Knowing that my world was science based, as a firmly religious person, I didn't want to make any of my stories godless or athiestic, so I put just enough in that there is a happy mix of the two. I do not believe that science and religion are mutually exclusive. We humans don't like things we can't understand, or can't control, and an entire sub-species of human, the Weres, would not be an exception. Having to hide among humans, it made sense to find a population that, throughout history, has had to do the same. For me, it was logical that the Jewish people, would be a perfect symbiotic partner for Weres: a flip flopping history of proctection and hiding throughout the centuries.

 

Solomon Aleph

Using this relationship as a vehicle, I decided that the Regional Alpha's family would have a Hebrew name, a visible reminder of a shared history. I've always admired King Solomon - in his youth - and decided that his name was strong enough to be used for my Regional Alpha. But keeping with the Hebrew, aleph is their letter equivalent to alpha in Greek. A fitting name for a werewolf alpha and his family.

 

Jamie Llewellyn

There's nothing really awesome about her name. Llewellyn is the last name of a neighbor kid when I was in high school, and I always thought it sounded cool. Jamie - Jameson - is the name of the heroine in many of the stories in my head starting way back in high school. The Aleph Series is just the first time, in publication, that it's been used.

 

Fitzwilliam Pederson

Who doesn't just love Mr. Darcy? Yep, that's where it came from. As for Pederson (pronounced peh der son; not peed erson)... blame my brain for making his name complicated. I liked the way it sounded.

 

Gregory Todd

I have family members whose last names could be first names, and a guy in my school some years when by Todd, and other years, David - I still don't know which was his middle name and which was his first name. But I thought it was cool to have something interchangeable.

 

Judah Rasmussen

Being fully Jewish, born and raised in Israel, he needed an immediately recognizable as Jewish. And Rasmussen... I've known a few. Whether or not it's a popular last name in Israel *shrug* but it is in the U.S.

 

Sarah and Jethro Aleph

Sarah's name just happens to be Biblical, that wasn't planned, she picked her name.

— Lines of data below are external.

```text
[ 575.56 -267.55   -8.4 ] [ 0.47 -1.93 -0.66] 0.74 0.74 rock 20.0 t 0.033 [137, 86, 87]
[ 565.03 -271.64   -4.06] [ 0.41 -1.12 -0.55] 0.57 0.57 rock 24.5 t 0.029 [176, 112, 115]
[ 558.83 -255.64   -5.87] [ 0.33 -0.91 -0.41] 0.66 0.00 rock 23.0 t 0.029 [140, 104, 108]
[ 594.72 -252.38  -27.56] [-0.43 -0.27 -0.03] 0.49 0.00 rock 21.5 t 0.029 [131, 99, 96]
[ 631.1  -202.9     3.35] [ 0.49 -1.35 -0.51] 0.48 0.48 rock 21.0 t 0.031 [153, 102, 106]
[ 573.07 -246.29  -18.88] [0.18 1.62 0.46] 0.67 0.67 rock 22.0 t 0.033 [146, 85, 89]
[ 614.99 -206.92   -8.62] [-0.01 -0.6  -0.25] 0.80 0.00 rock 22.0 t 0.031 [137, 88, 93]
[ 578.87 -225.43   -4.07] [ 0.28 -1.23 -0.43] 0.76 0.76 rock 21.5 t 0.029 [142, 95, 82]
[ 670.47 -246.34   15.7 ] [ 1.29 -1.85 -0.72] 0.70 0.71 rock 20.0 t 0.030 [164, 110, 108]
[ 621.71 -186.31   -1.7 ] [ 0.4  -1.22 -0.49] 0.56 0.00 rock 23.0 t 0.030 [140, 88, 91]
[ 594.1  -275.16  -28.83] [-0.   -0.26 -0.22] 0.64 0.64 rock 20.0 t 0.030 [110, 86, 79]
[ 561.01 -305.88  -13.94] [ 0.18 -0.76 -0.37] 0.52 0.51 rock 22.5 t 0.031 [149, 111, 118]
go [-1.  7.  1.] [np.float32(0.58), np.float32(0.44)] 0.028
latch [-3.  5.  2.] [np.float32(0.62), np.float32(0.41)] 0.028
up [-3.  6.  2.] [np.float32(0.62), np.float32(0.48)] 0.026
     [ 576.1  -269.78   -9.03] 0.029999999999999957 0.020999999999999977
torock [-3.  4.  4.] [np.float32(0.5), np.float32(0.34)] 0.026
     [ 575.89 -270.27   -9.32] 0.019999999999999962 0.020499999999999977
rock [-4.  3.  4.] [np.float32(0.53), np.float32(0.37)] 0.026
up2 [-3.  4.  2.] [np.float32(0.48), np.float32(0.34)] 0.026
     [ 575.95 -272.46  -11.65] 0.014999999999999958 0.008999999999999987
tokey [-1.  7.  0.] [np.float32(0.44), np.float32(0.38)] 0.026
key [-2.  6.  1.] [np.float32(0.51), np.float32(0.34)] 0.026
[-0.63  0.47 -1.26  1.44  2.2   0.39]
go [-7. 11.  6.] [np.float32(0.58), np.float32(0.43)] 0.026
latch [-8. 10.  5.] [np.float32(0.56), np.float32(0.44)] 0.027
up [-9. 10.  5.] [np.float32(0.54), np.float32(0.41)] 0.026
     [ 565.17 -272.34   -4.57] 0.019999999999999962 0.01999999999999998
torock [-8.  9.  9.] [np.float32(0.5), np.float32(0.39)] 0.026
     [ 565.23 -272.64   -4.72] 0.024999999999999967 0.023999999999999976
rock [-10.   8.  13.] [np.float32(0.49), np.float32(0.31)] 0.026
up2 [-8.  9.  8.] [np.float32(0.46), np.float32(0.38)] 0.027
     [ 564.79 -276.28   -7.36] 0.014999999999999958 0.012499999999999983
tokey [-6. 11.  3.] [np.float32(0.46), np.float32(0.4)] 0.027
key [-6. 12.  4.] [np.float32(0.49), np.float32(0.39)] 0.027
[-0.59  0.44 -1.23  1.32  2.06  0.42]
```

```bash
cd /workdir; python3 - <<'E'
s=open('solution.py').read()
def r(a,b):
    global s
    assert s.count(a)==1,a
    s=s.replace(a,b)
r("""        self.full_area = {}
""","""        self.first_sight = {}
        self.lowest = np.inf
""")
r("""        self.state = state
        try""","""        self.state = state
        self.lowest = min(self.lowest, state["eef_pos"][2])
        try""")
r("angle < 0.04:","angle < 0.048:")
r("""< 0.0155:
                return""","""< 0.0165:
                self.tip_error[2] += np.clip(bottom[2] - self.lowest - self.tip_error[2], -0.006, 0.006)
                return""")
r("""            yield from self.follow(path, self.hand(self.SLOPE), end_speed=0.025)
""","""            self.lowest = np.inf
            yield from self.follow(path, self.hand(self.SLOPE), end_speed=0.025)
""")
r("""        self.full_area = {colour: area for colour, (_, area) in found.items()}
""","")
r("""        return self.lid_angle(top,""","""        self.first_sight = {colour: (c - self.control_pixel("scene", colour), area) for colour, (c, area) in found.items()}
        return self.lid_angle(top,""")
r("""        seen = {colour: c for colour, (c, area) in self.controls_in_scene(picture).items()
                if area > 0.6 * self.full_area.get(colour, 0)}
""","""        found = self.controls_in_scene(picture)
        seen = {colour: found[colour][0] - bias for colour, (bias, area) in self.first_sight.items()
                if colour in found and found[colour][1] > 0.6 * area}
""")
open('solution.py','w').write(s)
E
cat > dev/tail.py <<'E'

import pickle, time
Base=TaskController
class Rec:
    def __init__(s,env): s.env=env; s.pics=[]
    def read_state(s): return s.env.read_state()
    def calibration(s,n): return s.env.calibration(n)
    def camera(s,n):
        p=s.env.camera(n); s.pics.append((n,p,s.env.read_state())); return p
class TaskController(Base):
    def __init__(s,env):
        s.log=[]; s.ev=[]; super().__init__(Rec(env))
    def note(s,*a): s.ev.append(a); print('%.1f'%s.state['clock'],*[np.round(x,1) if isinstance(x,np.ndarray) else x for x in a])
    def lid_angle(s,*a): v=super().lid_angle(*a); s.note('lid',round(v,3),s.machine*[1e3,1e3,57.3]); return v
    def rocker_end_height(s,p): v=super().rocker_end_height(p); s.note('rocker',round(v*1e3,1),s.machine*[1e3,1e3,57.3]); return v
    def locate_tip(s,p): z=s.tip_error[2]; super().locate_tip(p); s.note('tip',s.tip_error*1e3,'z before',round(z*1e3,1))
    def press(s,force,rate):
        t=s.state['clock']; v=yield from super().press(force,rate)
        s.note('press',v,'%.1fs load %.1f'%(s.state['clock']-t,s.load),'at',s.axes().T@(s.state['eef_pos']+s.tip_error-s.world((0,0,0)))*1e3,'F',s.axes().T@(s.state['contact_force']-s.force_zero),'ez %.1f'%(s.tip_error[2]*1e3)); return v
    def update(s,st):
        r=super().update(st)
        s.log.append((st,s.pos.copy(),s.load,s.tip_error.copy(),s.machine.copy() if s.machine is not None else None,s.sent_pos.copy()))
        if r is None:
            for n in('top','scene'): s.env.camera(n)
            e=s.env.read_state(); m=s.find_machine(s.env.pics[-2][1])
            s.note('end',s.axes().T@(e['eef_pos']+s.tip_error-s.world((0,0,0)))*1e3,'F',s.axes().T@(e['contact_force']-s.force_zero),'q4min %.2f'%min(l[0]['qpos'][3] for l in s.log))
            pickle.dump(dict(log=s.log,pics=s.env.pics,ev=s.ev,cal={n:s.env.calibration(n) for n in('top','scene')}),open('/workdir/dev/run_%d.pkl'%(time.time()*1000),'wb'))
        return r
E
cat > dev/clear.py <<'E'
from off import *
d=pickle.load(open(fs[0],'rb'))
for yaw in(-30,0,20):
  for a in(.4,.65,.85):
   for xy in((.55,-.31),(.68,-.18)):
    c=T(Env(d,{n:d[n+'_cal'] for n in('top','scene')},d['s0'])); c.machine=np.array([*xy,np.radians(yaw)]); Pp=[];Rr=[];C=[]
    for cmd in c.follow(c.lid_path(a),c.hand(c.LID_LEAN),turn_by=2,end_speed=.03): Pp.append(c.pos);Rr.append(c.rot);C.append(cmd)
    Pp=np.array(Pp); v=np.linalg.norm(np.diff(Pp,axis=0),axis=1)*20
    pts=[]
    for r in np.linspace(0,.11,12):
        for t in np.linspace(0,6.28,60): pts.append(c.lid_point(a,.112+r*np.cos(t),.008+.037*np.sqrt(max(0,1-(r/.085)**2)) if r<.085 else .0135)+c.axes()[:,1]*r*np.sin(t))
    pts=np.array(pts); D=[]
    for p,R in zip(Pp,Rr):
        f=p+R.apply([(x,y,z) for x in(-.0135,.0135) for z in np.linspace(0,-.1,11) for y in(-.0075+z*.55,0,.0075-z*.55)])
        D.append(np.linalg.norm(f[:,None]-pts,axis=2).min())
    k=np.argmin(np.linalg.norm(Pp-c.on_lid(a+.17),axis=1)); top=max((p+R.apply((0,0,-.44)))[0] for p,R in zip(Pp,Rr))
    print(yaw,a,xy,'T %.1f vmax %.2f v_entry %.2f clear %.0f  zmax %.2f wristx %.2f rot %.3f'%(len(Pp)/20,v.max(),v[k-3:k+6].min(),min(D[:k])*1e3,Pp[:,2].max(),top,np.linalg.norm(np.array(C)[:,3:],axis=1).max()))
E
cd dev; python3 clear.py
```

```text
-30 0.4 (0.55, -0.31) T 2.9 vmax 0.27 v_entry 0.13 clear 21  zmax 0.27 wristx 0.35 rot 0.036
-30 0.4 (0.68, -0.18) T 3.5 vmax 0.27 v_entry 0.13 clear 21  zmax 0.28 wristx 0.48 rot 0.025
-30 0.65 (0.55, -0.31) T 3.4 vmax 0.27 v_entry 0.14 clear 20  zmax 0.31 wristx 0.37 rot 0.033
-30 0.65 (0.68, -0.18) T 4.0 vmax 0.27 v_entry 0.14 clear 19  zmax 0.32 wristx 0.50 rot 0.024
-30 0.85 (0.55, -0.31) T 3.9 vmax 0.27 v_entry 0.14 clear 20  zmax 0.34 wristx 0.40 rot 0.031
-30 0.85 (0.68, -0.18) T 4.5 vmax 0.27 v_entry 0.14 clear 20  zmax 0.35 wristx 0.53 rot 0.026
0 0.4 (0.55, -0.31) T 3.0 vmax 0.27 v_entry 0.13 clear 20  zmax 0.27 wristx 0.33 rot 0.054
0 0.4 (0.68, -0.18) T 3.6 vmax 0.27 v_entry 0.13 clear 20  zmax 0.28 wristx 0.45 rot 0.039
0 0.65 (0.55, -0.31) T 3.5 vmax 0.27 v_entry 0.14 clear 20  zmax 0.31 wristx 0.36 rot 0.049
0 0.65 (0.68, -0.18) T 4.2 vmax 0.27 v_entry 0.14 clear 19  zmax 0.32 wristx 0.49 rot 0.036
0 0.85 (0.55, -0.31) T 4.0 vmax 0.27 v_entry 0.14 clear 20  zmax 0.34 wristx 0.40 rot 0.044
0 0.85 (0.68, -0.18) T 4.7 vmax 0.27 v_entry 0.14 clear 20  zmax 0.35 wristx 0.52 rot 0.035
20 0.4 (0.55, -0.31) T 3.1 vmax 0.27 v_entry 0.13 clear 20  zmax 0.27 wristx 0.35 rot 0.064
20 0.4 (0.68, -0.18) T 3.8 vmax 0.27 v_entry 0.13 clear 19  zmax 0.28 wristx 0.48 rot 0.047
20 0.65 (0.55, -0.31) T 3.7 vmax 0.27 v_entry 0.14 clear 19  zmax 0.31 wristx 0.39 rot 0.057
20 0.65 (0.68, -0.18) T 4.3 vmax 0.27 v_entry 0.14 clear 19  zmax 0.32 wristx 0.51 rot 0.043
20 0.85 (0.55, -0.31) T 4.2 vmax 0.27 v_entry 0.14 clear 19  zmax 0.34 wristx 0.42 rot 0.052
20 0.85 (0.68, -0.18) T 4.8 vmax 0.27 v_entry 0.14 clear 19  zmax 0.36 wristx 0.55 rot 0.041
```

Jethro, and his father, Adam, continued honoring the Jewish partnership by having their names from the Old Testament. Jethro was the father-in-law of Moses.

 

Alan Stevens

Stevens is what I came up with first, when writing Solomon Aleph, because Marines use last names when talking to or about each other, and that just hit right during the scene when Jamie is in her wolf form. It wasn't until I decided to make a bad guy out of him that he needed a first name. Alan is a basic name. And with his last name, sounds normal. Which he isn't.